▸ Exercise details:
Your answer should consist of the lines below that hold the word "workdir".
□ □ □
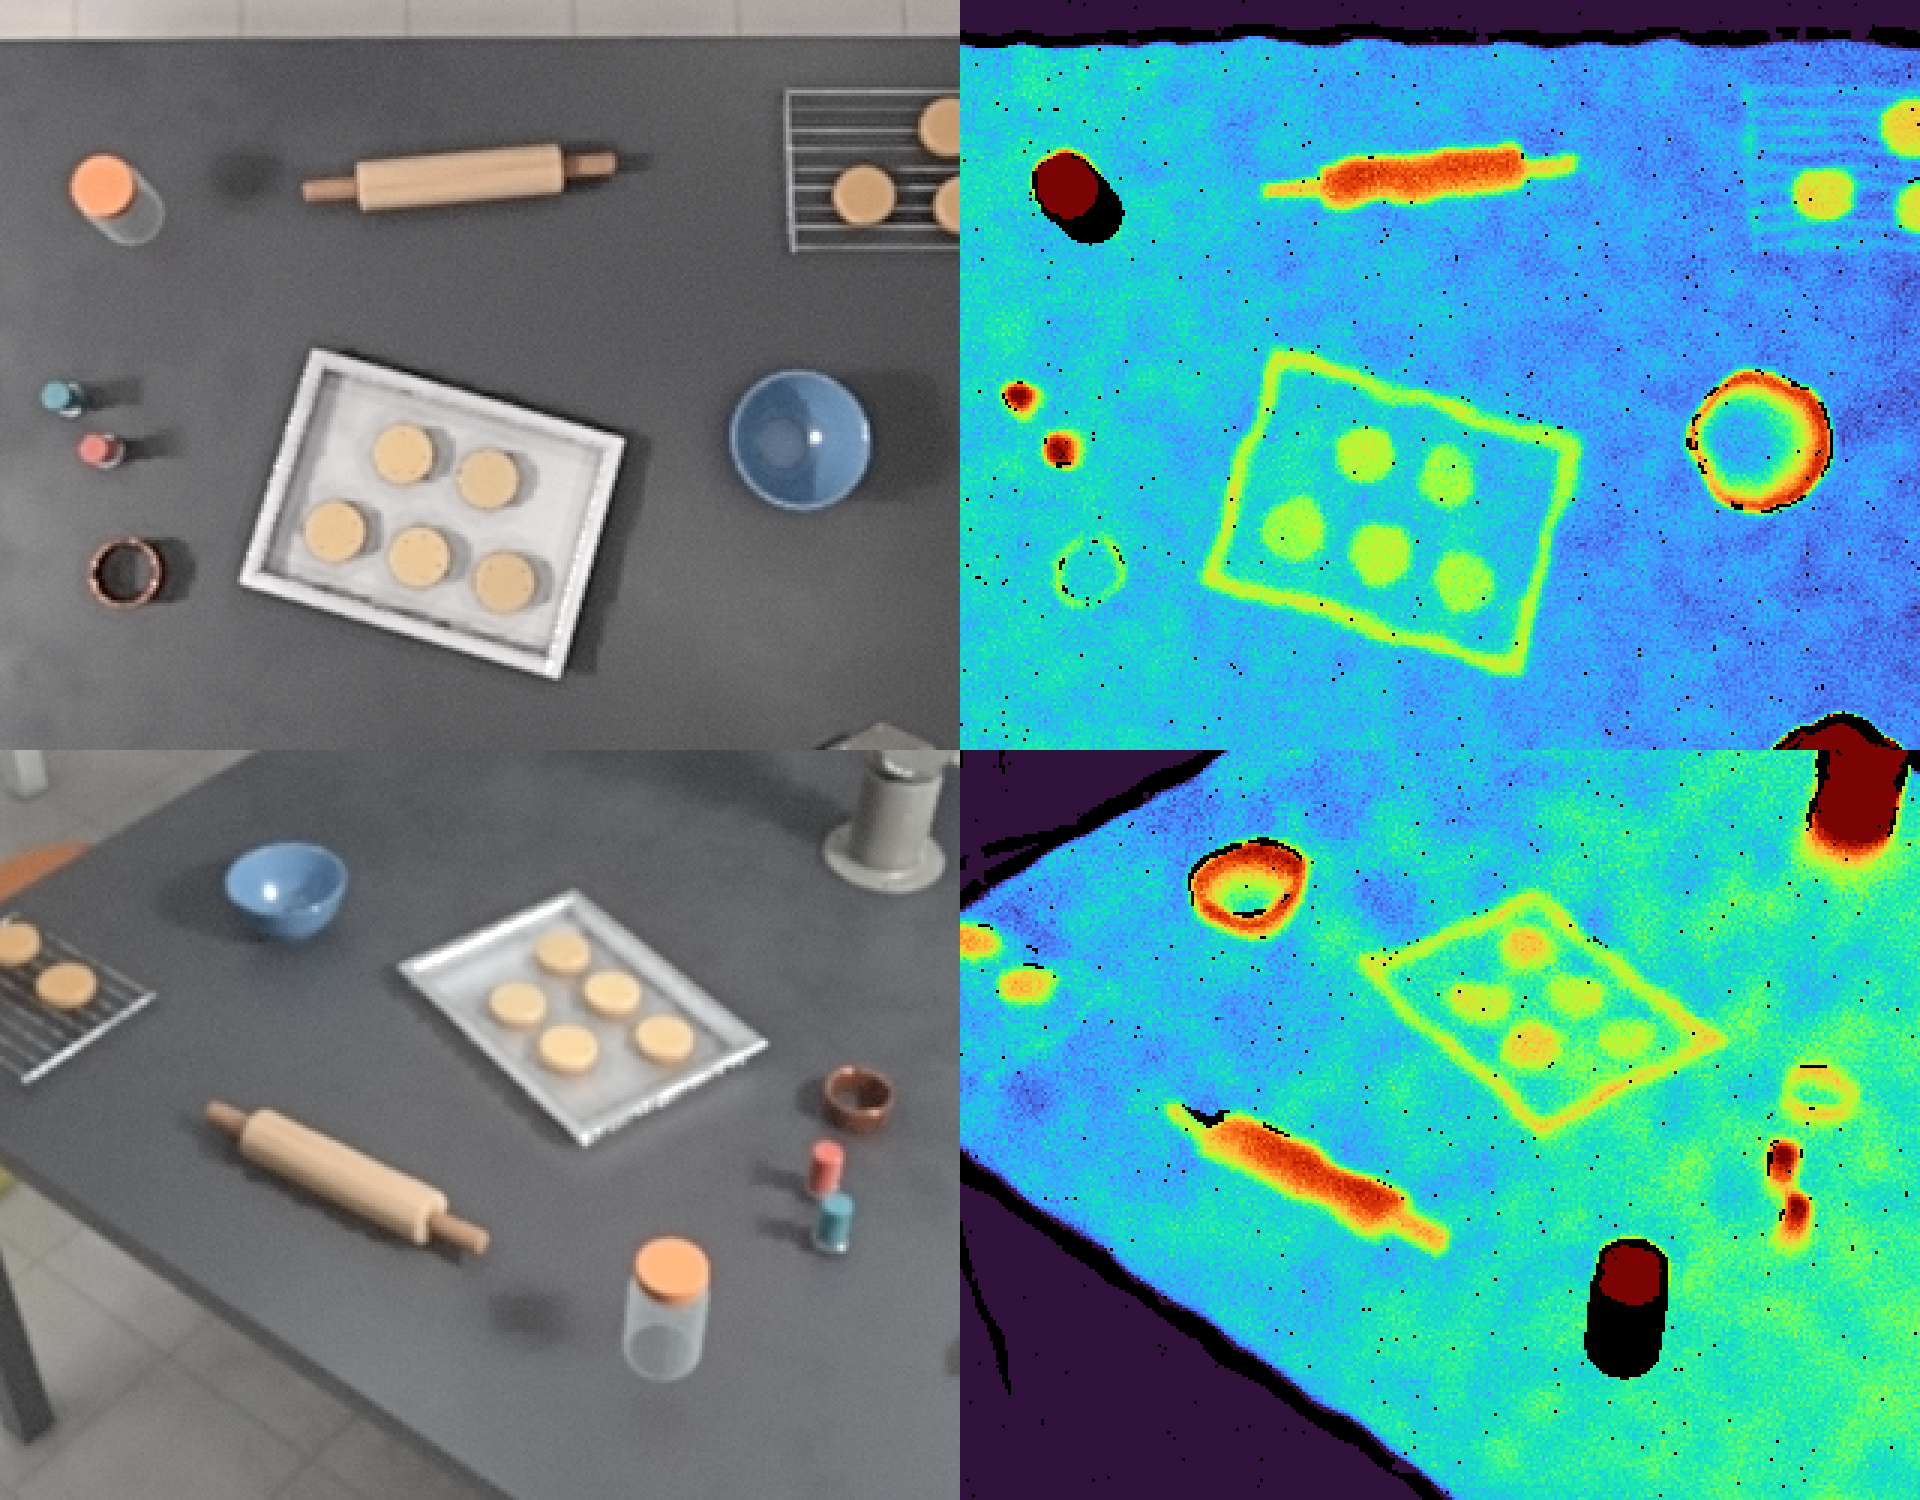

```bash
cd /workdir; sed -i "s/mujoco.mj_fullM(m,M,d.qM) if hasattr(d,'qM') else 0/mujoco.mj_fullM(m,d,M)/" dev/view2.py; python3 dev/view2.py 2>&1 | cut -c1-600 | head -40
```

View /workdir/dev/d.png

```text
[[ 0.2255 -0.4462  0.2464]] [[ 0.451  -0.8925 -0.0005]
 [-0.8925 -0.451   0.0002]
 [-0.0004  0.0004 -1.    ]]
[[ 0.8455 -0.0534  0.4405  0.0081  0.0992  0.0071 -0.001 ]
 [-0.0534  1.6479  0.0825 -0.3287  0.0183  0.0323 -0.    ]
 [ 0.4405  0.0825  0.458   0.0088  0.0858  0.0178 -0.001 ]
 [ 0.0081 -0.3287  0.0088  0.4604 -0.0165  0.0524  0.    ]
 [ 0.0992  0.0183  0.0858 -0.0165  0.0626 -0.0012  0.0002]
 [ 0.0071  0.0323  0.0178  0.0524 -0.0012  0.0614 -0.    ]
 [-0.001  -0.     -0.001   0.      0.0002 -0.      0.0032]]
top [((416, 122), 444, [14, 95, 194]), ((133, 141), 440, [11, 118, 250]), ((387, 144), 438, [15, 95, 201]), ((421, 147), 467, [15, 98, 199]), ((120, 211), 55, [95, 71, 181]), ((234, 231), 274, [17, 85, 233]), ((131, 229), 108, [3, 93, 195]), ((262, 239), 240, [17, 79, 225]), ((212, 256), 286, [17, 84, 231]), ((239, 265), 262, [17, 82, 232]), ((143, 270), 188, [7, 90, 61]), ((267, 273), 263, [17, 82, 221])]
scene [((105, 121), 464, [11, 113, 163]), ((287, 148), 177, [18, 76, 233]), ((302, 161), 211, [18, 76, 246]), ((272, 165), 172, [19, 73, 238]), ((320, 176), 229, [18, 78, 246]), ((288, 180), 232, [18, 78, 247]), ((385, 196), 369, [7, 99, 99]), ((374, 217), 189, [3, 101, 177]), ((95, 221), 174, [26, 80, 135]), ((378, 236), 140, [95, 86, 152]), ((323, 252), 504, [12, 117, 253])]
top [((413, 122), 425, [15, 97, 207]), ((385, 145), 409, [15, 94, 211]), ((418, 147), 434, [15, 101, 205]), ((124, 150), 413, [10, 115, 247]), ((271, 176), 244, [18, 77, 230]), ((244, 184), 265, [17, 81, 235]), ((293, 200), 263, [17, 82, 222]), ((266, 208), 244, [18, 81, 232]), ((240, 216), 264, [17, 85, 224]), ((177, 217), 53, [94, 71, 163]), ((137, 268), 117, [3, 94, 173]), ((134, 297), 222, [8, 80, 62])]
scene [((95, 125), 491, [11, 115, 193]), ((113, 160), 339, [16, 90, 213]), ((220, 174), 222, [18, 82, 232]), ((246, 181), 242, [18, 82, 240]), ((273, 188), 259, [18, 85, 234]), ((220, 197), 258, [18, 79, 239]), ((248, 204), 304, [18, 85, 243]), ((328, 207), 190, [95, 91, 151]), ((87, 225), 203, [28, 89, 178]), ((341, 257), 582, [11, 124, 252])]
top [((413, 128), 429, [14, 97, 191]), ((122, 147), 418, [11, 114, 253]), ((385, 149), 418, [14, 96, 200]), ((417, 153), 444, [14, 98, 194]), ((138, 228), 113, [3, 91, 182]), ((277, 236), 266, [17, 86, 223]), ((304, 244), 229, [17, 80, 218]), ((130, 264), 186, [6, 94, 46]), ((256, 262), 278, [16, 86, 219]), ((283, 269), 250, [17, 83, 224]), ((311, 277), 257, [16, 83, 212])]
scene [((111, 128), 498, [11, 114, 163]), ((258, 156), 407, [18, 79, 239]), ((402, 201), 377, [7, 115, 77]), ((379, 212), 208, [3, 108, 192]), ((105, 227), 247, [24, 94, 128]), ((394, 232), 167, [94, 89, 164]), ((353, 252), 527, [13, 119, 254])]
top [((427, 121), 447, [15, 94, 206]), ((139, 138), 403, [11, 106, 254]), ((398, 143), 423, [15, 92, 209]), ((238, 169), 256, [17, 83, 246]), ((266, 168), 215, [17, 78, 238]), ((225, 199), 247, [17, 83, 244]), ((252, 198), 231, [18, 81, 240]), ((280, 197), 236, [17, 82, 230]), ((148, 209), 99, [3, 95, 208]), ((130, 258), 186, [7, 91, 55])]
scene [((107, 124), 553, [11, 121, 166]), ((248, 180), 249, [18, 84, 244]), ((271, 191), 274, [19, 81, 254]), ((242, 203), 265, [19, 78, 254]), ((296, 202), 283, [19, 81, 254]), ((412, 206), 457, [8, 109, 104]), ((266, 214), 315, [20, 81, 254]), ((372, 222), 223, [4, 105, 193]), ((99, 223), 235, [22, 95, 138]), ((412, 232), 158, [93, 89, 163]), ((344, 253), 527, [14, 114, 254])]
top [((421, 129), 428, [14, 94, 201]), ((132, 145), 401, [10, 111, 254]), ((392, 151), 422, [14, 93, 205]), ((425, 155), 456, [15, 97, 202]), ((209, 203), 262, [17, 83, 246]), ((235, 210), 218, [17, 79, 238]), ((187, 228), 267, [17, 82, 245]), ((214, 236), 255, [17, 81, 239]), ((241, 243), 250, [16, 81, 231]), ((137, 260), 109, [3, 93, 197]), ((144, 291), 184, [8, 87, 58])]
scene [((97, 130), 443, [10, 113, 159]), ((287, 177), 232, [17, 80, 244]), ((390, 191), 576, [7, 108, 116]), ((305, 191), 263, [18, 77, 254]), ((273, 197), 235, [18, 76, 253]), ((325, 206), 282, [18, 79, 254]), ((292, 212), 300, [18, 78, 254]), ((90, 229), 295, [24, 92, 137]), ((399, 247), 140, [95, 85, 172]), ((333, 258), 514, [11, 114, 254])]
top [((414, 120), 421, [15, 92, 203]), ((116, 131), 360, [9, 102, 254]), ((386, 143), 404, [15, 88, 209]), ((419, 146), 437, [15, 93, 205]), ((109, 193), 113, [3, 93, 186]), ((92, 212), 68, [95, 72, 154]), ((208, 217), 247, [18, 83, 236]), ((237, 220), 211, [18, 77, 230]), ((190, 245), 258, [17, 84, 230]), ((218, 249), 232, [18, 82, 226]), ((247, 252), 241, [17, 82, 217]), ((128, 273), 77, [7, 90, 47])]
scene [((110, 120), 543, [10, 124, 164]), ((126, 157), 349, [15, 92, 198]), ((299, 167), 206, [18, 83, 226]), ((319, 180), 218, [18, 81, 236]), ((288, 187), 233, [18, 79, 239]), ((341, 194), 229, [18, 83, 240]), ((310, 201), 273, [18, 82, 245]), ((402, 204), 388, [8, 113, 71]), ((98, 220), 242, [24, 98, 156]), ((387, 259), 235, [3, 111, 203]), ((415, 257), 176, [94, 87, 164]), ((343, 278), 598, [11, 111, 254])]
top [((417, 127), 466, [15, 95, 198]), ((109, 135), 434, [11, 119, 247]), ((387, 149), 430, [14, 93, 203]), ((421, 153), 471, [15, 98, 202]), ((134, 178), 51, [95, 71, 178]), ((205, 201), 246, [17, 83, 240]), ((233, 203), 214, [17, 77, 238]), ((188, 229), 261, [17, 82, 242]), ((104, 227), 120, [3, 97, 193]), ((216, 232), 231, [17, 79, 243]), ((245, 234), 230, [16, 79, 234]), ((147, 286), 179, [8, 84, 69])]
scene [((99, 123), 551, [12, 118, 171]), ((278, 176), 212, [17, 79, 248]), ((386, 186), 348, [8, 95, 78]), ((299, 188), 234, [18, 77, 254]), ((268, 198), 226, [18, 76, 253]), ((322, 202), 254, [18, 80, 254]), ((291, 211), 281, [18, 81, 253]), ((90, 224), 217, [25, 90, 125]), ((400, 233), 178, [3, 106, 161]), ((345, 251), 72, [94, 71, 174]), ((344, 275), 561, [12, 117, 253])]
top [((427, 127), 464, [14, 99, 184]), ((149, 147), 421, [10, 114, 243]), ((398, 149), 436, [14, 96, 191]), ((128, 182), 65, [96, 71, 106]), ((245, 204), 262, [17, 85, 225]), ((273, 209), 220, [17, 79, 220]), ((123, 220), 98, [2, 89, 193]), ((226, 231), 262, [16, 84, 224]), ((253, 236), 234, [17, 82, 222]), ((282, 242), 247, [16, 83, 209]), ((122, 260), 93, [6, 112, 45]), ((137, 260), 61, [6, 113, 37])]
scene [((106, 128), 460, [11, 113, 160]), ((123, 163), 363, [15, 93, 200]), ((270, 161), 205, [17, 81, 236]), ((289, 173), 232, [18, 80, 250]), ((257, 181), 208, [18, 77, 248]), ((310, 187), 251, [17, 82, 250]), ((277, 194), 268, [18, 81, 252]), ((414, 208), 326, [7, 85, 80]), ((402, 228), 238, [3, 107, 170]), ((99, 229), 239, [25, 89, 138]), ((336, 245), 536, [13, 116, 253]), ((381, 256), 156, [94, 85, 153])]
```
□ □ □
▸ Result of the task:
cd /workdir; sed -i "s/mujoco.mj_fullM(m,M,d.qM) if hasattr(d,'qM') else 0/mujoco.mj_fullM(m,d,M)/" dev/view2.py; python3 dev/view2.py 2>&1 | cut -c1-600 | head -40
View /workdir/dev/d.png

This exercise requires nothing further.